Ребекка записывала идеи, чувствуя, как воодушевление снова нарастает в команде. Даже мрачные новости из Питтсфилда, казалось, придали их работе новую неотложность и значимость.

– Хорошо, давайте разделим задачи, – сказала она, когда обсуждение стало заходить в технические дебри. – Раджив, ты занимаешься архитектурой метамодели. Сара, на тебе лингвистические аспекты – как мы будем транслировать концепции между разными семантиками. Аиша, ты начинаешь работу с суфийскими текстами, которые принес Майкл, интегрируешь их в исламскую модель. Я займусь общей координацией и интерфейсом для пользовательского доступа.

Ребекка сделала паузу и обвела взглядом команду:

– Что-то мне подсказывает, что следующие несколько недель мы будем спать еще меньше, чем обычно.

Раджив шутливо застонал, но в его глазах светился азарт, который всегда появлялся перед сложной технической задачей:

– Хорошо, что моя девушка уже привыкла к тому, что я пропадаю неделями и возвращаюсь с видом безумного ученого.

– А у меня свидание с кофемашиной, – улыбнулась Сара, направляясь к зоне отдыха. – Кому еще сделать?

По мере того как ночь опускалась на Сан-Франциско, в лаборатории продолжалась работа, которая закипела с новой силой. Их маленькая команда работала как единый организм – каждый занимался своей частью проекта, но при этом постоянно взаимодействовал с остальными.

Новая архитектура «Унума» наконец-то начала обретать форму. На больших мониторах визуализировались связи между различными религиозными концепциями, как они переводились из одной системы координат в другую. Постепенно в этом хаосе связей начали проявляться устойчивые связи – этические принципы, которые в разных формулировках присутствовали во всех традициях.

Майкл, к удивлению команды, стал чаще обычного появляться в лаборатории.

Примерно через неделю после получения суфийских текстов, когда первые результаты новой архитектуры уже начали проявляться, Ребекка подошла к Майклу, задумчиво смотрящему в окно с остывшей чашкой кофе в руке.

– Пенни за твои мысли? – тихо спросила она, подходя к нему.

Майкл слегка вздрогнул, выходя из задумчивости:

– Просто размышлял.
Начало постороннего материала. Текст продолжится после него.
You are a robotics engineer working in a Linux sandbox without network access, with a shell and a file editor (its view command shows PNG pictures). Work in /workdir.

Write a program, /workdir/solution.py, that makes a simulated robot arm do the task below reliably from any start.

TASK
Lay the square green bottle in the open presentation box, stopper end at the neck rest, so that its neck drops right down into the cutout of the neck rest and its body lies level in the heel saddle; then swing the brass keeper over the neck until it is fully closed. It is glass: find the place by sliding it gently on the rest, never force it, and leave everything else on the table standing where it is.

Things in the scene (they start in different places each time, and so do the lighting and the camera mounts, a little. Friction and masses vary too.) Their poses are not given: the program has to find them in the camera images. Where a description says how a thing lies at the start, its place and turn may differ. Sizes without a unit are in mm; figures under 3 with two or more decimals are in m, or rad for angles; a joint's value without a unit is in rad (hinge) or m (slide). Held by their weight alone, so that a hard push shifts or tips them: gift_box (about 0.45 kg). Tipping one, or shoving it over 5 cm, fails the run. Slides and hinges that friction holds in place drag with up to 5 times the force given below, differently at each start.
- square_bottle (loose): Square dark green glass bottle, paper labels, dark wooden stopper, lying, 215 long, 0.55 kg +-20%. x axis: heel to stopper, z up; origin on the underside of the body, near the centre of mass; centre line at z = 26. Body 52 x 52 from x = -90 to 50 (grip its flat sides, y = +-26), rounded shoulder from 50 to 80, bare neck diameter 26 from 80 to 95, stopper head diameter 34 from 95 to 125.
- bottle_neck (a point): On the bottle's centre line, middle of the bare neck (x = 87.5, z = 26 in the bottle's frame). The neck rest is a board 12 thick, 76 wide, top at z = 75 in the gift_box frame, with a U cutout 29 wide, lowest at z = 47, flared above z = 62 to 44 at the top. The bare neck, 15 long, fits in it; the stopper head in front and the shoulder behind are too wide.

Знаешь, я всегда был скептиком в отношении религии. Видел слишком много конфликтов, слишком много ненависти. Но наблюдая за вашей работой, за тем, как вы находите эти общие нити в разных традициях… Это заставляет меня задуматься. Возможно, проблема не в самих религиях, а в том, как люди их используют. Возможно, в основе действительно лежит что-то общее, что можно назвать… не знаю, чем-то универсальным?

Ребекка улыбнулась:

– От скептика до почти – верующего? Это прогресс.

– Не издевайся, – хмыкнул Майкл. – Я все еще считаю, что большинство религиозных догм – это продукт своего времени и культуры. Но ваша работа показывает, что под этими культурно-обусловленными слоями может лежать нечто более фундаментальное. Общечеловеческое понимание добра, справедливости, сострадания.

Их разговор прервал возбужденный голос Раджива:

– Ребекка! Майкл! Идите сюда, вы должны это увидеть!

Они поспешили к центральному столу, где Раджив, Сара и Аиша уже собрались вокруг большого экрана.

– Мы запустили первое тестирование новой архитектуры, – объяснил Раджив, его глаза лихорадочно блестели от возбуждения. – Задали простой вопрос о том, как различные традиции понимают сострадание и что считают его высшим проявлением. Вот что мы получили.

На экране постепенно формировалась сложная трехмерная структура связей – каждая религиозная традиция была представлена своим цветом, и от них тянулись линии к центральным концепциям. В центре этой паутины из тысяч связей явственно выделялся ключевой кластер – принцип, который в разных формулировках присутствовал во всех традициях: сострадание к другим как осознание их страданий и желание уменьшить их, даже ценой собственного комфорта или безопасности.